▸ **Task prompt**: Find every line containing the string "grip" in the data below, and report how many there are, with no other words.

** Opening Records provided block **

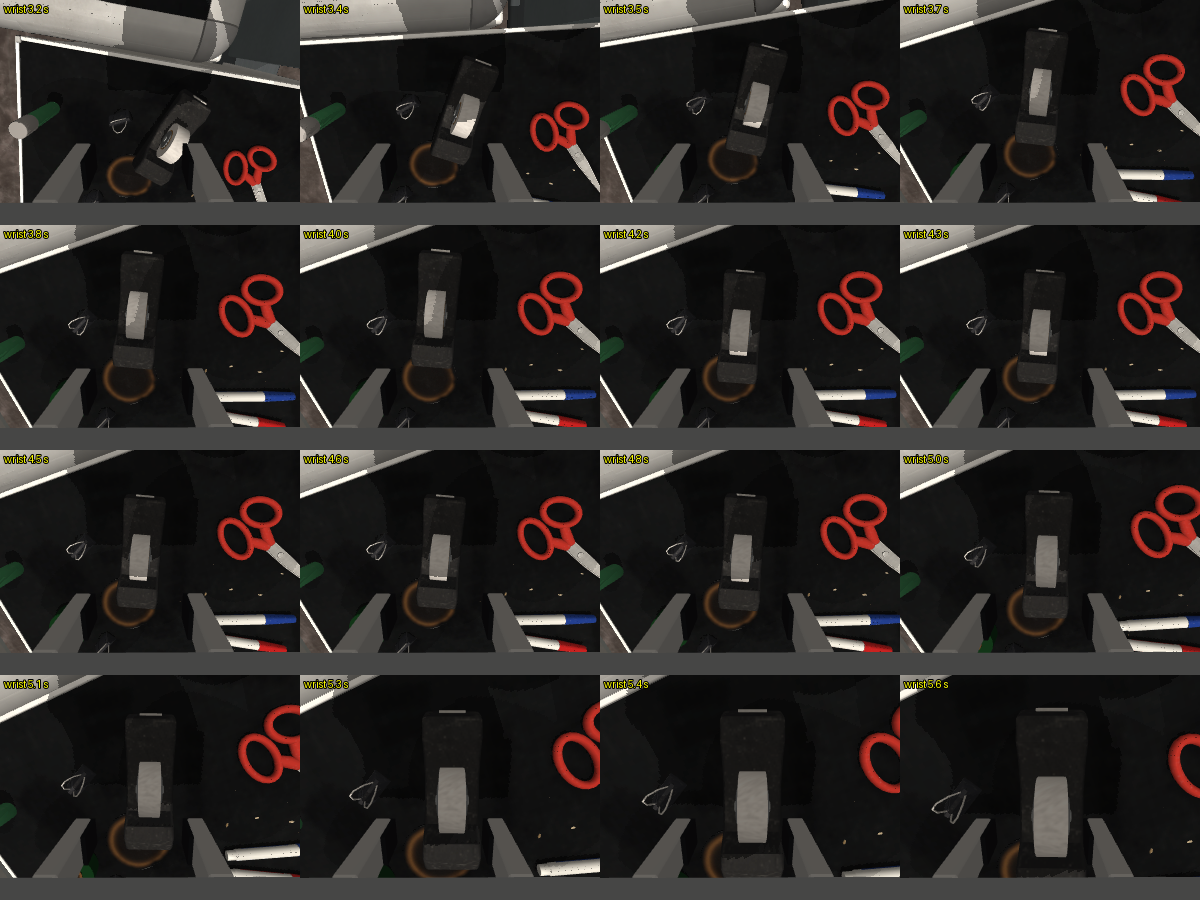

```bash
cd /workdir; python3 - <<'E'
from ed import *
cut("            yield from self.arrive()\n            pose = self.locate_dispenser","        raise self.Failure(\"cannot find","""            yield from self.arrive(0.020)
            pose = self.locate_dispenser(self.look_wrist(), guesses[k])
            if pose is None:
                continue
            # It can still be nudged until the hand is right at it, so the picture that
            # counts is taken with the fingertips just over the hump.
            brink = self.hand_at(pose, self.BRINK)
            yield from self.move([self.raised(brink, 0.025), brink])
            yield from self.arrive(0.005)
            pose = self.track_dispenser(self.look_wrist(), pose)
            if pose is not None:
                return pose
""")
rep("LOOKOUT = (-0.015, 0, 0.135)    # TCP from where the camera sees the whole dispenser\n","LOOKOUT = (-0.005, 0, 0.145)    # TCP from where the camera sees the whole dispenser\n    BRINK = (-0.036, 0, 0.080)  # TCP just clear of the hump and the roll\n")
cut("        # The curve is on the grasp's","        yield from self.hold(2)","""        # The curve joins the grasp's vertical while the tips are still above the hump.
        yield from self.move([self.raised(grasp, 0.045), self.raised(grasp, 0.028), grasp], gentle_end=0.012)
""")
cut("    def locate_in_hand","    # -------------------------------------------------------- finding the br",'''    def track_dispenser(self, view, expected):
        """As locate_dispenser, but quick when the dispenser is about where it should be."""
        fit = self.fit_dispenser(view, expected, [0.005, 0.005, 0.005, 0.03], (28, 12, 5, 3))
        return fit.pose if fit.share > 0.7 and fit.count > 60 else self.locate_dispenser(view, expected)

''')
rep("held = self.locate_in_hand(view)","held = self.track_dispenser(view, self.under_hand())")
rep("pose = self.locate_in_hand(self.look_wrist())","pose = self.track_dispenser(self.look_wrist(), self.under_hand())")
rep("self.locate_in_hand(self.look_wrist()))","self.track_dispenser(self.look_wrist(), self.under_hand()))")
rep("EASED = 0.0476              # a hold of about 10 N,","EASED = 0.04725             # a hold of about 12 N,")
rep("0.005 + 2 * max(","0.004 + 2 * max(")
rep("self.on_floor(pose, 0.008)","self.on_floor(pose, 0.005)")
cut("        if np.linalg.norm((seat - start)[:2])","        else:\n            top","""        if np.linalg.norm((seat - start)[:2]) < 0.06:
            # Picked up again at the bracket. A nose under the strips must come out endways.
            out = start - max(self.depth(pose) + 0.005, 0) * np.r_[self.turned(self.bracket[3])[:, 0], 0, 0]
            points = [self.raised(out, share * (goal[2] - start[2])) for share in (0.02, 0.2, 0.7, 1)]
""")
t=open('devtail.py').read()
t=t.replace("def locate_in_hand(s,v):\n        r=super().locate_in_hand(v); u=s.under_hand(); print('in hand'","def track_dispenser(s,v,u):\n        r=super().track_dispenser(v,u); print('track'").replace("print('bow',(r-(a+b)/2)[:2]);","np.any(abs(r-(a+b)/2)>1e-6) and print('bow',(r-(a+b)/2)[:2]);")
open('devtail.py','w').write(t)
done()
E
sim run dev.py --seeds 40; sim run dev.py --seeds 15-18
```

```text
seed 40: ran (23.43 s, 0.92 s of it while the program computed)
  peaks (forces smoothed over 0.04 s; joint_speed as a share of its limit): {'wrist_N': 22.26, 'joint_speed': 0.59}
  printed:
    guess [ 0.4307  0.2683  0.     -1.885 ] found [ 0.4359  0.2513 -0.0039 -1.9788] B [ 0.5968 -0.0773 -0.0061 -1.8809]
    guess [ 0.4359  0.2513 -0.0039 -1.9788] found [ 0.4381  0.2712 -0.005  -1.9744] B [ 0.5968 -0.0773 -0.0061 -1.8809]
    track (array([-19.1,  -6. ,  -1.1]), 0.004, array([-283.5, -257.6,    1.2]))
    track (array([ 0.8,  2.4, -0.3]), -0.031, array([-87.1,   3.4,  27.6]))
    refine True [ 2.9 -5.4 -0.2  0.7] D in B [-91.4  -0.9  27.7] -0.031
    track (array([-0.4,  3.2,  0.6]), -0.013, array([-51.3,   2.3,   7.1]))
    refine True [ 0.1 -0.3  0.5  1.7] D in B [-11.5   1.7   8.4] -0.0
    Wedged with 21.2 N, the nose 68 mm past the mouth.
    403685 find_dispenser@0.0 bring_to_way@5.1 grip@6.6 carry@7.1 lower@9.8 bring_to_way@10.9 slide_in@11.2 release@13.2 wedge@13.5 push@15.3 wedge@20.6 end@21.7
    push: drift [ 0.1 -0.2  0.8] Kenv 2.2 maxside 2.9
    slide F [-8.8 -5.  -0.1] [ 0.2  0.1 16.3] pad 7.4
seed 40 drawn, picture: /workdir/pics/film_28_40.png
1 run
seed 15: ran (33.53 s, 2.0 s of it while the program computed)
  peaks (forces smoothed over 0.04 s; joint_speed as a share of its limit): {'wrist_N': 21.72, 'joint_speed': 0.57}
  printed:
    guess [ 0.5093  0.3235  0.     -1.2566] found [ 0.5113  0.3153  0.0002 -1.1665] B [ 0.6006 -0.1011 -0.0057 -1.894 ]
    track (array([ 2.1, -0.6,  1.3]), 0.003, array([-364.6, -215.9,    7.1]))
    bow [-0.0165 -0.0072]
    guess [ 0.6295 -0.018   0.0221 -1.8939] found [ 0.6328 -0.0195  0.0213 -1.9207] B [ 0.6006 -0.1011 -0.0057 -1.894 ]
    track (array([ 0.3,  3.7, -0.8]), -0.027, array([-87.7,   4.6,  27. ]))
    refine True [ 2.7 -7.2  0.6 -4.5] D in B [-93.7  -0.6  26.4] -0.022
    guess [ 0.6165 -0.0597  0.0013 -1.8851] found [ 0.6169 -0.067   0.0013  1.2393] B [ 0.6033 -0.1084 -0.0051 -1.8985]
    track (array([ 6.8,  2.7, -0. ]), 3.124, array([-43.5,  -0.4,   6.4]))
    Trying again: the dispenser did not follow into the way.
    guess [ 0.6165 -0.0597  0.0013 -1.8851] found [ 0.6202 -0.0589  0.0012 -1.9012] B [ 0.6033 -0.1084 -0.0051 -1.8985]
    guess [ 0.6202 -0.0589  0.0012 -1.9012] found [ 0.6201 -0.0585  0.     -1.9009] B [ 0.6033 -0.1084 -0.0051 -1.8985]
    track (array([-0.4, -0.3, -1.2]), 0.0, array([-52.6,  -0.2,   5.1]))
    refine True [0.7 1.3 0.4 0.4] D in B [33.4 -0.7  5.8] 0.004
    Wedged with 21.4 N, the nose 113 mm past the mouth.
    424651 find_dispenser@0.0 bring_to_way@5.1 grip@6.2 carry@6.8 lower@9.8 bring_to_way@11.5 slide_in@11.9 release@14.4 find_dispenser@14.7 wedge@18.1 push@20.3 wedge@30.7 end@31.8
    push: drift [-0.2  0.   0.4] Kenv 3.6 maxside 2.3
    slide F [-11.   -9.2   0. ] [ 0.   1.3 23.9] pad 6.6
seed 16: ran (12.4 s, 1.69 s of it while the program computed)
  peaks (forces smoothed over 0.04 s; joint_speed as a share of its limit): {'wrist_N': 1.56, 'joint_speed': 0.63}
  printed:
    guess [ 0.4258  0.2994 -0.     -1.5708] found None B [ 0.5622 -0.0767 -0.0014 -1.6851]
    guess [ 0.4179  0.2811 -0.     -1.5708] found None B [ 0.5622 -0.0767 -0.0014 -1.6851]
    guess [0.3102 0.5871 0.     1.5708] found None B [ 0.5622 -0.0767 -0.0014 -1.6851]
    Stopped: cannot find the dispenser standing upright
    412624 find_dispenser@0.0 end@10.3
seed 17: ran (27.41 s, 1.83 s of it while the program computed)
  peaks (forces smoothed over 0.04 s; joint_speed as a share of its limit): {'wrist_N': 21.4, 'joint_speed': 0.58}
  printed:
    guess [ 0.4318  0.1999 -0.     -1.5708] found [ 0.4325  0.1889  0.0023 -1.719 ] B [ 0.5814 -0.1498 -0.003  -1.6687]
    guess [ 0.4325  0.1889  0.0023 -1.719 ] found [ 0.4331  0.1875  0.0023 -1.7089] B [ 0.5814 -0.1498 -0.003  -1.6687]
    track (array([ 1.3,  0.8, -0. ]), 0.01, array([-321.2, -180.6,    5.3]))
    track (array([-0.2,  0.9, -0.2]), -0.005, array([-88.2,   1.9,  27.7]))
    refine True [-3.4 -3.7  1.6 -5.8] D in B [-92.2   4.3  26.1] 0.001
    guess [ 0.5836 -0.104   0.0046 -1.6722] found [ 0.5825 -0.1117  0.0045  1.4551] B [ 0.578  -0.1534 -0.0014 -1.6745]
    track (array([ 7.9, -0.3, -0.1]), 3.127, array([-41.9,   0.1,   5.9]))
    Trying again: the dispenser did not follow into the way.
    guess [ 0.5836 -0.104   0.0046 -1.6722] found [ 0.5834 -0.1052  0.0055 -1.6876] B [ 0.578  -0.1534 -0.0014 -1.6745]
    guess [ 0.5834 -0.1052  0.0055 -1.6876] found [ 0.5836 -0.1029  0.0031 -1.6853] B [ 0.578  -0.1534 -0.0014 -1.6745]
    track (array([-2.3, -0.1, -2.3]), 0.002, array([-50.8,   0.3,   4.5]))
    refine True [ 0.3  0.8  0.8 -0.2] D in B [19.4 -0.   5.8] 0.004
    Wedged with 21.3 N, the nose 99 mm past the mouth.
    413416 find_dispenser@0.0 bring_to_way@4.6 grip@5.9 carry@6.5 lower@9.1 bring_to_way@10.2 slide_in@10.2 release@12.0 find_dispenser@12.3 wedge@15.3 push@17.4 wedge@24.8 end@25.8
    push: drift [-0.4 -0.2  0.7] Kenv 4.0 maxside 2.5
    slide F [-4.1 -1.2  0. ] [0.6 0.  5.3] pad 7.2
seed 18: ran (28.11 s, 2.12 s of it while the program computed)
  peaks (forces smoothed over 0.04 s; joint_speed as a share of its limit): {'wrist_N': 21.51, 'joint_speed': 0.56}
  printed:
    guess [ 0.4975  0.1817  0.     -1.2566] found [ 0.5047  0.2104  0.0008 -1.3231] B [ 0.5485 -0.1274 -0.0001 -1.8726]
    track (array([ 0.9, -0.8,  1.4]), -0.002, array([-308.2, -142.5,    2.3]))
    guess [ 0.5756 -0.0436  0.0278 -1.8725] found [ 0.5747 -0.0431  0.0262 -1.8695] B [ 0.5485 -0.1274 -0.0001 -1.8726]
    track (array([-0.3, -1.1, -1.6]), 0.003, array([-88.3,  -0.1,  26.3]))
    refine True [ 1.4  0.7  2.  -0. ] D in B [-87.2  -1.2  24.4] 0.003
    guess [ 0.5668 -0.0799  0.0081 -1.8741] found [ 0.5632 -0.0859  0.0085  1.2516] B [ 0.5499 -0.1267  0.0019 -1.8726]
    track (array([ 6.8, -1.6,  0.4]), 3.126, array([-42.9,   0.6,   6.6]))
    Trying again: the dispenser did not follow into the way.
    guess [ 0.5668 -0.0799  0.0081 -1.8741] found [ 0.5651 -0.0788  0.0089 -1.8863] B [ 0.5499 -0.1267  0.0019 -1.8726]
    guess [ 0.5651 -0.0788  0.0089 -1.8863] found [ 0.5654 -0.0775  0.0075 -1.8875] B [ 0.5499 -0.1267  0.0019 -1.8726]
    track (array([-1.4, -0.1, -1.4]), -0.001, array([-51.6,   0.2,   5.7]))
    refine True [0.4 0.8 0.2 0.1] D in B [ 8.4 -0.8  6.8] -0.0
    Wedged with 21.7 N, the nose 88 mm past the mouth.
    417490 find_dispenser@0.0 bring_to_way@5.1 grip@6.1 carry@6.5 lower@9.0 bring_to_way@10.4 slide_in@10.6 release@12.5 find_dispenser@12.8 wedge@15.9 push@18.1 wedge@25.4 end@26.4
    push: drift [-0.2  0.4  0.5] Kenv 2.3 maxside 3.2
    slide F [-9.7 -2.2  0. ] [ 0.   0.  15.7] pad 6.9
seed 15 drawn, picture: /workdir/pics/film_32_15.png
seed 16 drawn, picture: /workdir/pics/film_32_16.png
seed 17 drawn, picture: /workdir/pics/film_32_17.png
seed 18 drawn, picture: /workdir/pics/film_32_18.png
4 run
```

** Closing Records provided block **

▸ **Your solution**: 4